親愛的弟兄姐妹,我們必須在祂的故事中重新思想500年之後,我們從哪裏來,我們在哪裏,而我們將要往哪裏去。我們在改革、革命和戰爭中看見了一條不變的神聖呼告:從教義返回聖經,從世界返回教會。然而這是一場屬靈戰爭。正因為2017年對我們和世界都是關鍵的一年,我們今天麵臨著前所未有的逼迫。麵對凱撒的逼迫我們無所畏懼,但是麵對宗派的控告我們難免傷痛。2017年早春三月這一周,是非常特別的一周,同時天使雲集。我希望那些本該支援我們的人能夠看見這個常識:500年記念不是歌功頌德和偶像崇拜的日子,而是披麻蒙灰、重新出發的日子。在我們高舉宗教改革回歸聖經、本地教會的兩大旗幟的同時,“路德人”比任何新教更有理由率先反省宗教改革的“罪惡”或局限,哪怕其中一些罪惡不是改教家自己刻意追求和能夠想象的。隻能說“是”不能說“不”的宗教就是邪教,而放棄反省能力的宗教必將不斷衰落,日薄西山。如果我們不想跟他們一起衰敗和死亡,我們就必須依靠聖經展翅上騰。對我而言,除了耶穌以外沒有人任何人不需要懺悔和反省;除了聖經以外沒有任何教義不可商榷和更新。宗派自義(教義-主義)正在扼殺教會對廣泛問題的嚴肅思考,因此也正在阻攔福音的複興。這是神的話語:“6我卻盼望你們曉得我們不是可棄絕的人。7我們求神,叫你們一件惡事都不作。這不是要顯明我們是蒙悅納的,是要你們行事端正,任憑人看我們是被棄絕的吧。8我們凡事不能敵擋真理,隻能扶助真理”(哥林多後書13:6-8)。

親愛的弟兄姐妹,我希望那些正在支援我們的人能夠看見這個常識:逼迫顯多隻為恩典更多。凱撒封鎖,皇軍壓境,政治正確;但這一切都是那惡者的萌芽戰略。
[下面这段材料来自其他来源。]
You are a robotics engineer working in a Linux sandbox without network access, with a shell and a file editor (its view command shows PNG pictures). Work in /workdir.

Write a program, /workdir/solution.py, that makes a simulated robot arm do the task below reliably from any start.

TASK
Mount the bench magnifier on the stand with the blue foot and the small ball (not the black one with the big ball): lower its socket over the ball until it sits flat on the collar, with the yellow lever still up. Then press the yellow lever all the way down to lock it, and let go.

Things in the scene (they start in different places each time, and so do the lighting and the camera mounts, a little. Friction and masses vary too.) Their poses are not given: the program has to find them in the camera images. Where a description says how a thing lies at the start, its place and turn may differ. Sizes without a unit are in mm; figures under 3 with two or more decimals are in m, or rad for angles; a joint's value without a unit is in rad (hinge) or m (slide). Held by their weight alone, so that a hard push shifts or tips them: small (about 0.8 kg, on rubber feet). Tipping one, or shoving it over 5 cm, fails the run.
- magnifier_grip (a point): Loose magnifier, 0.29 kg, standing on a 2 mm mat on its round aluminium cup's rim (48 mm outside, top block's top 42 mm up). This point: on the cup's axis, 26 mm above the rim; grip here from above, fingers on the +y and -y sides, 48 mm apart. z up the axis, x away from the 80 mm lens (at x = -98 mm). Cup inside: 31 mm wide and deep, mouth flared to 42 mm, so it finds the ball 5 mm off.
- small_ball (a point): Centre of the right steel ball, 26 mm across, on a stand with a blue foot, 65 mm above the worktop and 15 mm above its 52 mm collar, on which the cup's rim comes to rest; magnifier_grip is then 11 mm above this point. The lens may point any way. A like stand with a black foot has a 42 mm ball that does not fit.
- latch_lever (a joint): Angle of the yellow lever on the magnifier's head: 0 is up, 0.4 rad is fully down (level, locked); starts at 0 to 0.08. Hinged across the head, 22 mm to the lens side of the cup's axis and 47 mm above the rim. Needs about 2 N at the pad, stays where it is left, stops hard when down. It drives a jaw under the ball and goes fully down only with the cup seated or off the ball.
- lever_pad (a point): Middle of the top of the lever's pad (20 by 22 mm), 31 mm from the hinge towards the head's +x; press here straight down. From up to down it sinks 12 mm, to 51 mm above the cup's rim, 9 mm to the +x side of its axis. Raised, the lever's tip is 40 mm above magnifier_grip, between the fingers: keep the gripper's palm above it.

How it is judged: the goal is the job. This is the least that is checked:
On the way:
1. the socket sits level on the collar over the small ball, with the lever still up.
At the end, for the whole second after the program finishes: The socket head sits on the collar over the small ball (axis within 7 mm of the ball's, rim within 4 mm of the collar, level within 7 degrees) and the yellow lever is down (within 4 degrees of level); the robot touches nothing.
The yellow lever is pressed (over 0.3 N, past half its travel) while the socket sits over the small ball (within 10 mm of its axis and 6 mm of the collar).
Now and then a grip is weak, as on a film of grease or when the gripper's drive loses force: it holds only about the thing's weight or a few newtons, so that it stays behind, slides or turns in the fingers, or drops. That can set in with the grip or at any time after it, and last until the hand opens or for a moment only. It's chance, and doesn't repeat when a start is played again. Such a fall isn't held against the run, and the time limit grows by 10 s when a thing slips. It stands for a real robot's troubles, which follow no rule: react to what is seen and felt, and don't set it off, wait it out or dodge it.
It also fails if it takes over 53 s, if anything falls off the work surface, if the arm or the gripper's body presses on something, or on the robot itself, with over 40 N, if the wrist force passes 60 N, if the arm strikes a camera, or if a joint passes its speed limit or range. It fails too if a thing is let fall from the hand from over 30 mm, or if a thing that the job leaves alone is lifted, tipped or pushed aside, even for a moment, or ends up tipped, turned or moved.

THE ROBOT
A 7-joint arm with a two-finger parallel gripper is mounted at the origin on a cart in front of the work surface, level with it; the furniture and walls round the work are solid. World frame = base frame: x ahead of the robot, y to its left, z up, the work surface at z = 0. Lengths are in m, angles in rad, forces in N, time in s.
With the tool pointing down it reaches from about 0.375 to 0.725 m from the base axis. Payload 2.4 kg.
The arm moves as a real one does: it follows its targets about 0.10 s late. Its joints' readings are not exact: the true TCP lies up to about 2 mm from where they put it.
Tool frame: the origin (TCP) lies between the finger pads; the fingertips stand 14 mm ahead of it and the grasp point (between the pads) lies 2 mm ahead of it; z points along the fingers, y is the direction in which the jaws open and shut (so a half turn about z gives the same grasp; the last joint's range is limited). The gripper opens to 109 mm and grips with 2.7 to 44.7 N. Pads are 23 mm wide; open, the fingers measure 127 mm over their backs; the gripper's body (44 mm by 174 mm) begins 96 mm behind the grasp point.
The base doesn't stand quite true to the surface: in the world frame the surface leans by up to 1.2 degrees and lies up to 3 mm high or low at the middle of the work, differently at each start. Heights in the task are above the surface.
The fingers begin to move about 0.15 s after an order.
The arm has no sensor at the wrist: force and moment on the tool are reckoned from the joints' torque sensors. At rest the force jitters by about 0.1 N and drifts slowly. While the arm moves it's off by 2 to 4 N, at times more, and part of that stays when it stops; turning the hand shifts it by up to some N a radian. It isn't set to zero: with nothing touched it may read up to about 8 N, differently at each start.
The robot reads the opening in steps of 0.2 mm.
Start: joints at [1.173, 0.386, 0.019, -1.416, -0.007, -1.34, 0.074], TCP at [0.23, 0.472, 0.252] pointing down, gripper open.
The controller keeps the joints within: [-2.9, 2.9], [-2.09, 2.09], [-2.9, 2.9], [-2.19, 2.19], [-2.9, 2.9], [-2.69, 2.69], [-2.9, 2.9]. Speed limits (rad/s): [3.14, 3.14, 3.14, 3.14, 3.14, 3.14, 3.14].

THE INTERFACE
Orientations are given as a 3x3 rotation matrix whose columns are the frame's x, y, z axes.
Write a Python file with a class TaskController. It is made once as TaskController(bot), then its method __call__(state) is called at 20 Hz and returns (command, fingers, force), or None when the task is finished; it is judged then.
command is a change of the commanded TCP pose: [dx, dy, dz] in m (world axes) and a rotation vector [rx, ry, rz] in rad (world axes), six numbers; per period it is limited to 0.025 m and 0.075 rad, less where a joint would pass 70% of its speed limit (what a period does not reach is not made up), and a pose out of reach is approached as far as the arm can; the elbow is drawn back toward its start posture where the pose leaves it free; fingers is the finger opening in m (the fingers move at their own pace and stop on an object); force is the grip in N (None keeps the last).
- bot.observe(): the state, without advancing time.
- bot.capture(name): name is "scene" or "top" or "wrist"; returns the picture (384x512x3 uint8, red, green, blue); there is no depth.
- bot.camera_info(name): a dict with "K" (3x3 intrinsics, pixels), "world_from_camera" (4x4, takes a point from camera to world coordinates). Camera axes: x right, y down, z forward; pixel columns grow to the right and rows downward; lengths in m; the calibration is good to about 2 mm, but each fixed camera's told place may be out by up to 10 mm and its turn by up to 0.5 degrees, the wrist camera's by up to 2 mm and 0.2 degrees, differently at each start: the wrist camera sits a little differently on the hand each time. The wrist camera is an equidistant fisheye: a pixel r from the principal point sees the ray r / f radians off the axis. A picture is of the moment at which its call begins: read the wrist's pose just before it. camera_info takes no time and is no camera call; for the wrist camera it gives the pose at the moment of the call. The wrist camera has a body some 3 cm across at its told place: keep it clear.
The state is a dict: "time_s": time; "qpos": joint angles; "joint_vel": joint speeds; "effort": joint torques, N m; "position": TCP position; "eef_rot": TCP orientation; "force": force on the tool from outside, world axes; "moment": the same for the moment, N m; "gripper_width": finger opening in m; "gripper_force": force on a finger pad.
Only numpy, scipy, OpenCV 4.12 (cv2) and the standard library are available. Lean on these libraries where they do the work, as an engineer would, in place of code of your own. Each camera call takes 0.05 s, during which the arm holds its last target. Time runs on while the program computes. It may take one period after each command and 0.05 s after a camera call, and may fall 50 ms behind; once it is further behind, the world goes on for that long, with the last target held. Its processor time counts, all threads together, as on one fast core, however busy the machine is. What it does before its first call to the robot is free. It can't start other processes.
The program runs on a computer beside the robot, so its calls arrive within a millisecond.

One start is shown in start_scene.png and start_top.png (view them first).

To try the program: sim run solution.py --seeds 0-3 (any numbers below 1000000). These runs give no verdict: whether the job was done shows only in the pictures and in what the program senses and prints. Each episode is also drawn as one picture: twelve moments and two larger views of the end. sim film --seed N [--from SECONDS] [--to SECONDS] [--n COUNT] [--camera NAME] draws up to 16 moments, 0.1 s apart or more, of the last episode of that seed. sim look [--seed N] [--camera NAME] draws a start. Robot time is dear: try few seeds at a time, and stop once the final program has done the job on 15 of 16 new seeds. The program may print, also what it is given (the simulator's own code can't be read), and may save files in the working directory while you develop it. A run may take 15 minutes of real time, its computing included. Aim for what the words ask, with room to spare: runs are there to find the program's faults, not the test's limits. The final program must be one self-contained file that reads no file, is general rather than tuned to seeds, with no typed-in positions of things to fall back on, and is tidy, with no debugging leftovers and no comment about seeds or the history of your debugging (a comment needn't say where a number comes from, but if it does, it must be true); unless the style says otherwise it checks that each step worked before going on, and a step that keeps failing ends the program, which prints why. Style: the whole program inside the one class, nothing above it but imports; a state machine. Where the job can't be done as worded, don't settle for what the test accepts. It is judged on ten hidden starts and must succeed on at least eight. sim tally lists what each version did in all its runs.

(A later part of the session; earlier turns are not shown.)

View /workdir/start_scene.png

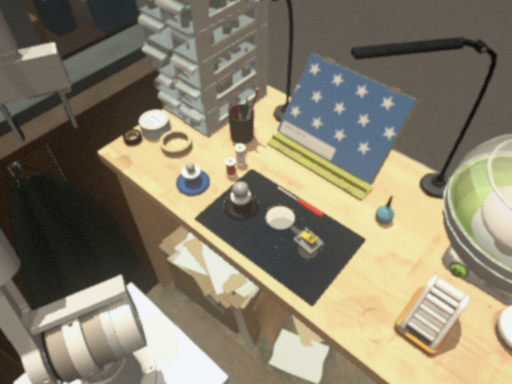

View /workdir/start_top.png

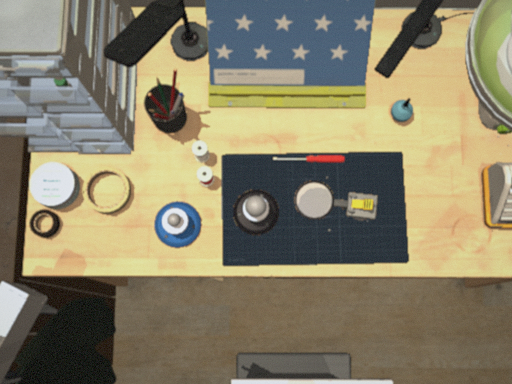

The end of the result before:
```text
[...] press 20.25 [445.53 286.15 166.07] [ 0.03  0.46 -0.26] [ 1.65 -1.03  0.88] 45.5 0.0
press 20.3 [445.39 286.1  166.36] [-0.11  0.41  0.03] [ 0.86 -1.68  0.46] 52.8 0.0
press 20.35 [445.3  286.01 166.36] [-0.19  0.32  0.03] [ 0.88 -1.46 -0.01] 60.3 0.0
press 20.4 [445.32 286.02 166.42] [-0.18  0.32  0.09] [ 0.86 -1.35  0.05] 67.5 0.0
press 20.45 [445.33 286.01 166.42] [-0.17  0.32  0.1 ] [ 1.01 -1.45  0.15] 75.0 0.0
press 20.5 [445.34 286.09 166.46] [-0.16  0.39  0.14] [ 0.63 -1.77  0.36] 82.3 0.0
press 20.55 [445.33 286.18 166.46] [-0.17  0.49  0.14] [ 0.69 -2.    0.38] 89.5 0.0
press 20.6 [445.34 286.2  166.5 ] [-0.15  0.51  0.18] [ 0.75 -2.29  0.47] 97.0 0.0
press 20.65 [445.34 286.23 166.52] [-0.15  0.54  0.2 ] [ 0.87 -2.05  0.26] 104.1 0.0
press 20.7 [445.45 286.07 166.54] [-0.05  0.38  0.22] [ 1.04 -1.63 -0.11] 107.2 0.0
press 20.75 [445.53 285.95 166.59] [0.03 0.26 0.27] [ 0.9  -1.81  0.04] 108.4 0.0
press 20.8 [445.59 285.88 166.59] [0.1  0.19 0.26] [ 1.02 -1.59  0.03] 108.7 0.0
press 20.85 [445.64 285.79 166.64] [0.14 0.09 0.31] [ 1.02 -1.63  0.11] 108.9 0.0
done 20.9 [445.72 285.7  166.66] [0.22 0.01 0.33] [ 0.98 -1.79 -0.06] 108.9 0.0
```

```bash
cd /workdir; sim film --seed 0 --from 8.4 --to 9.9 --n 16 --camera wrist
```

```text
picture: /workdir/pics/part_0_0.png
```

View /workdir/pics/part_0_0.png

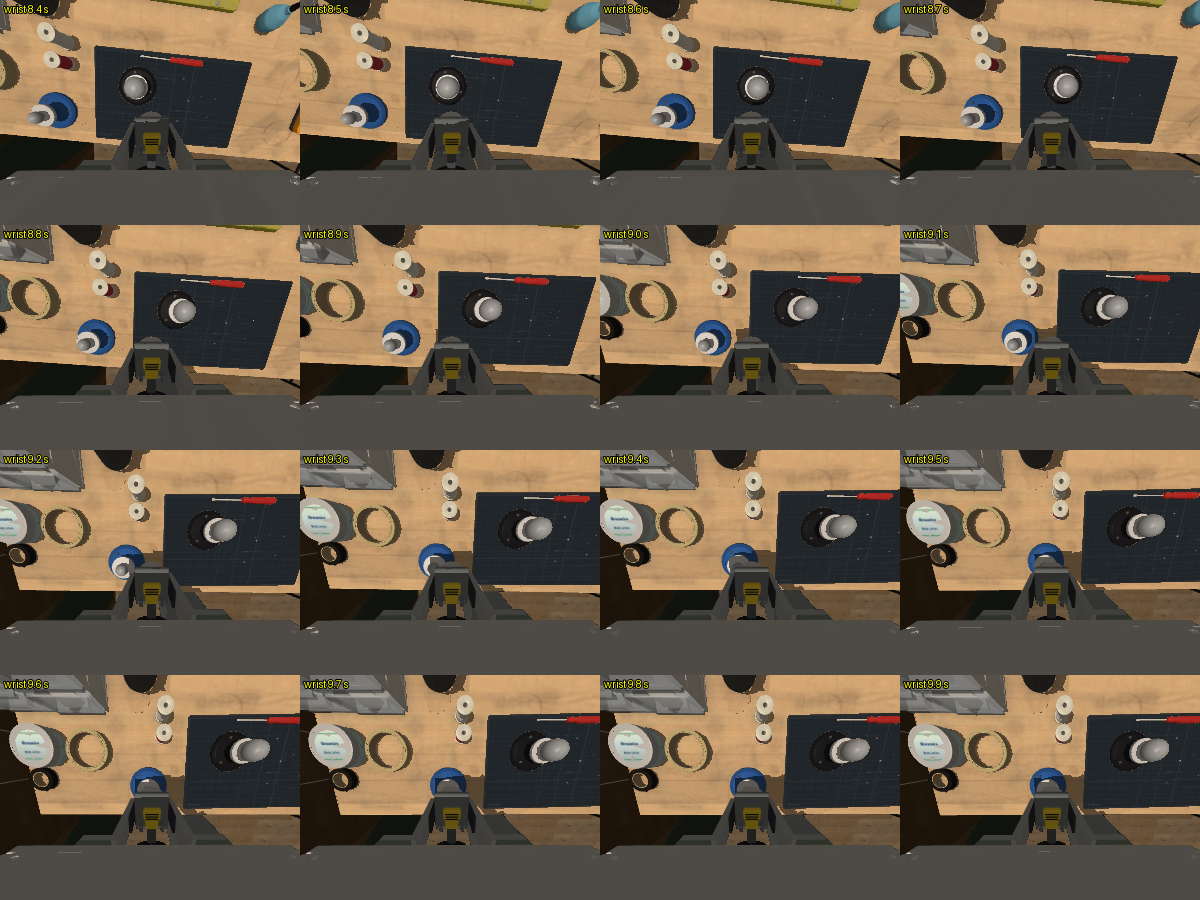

但建立中國基督教會這個異象是產難攔不住的。我們若走在祂的使命中,主必與我們同在。春天已經來了,冬天已經是強弩之末。是啊“我的心漸漸明亮起來;如同雪雁,降落在最後的冰河上”。這是主的話語:“在世上你們有苦難。但你們可以放心,我已經勝了世界”(約翰福音16:33)。阿門。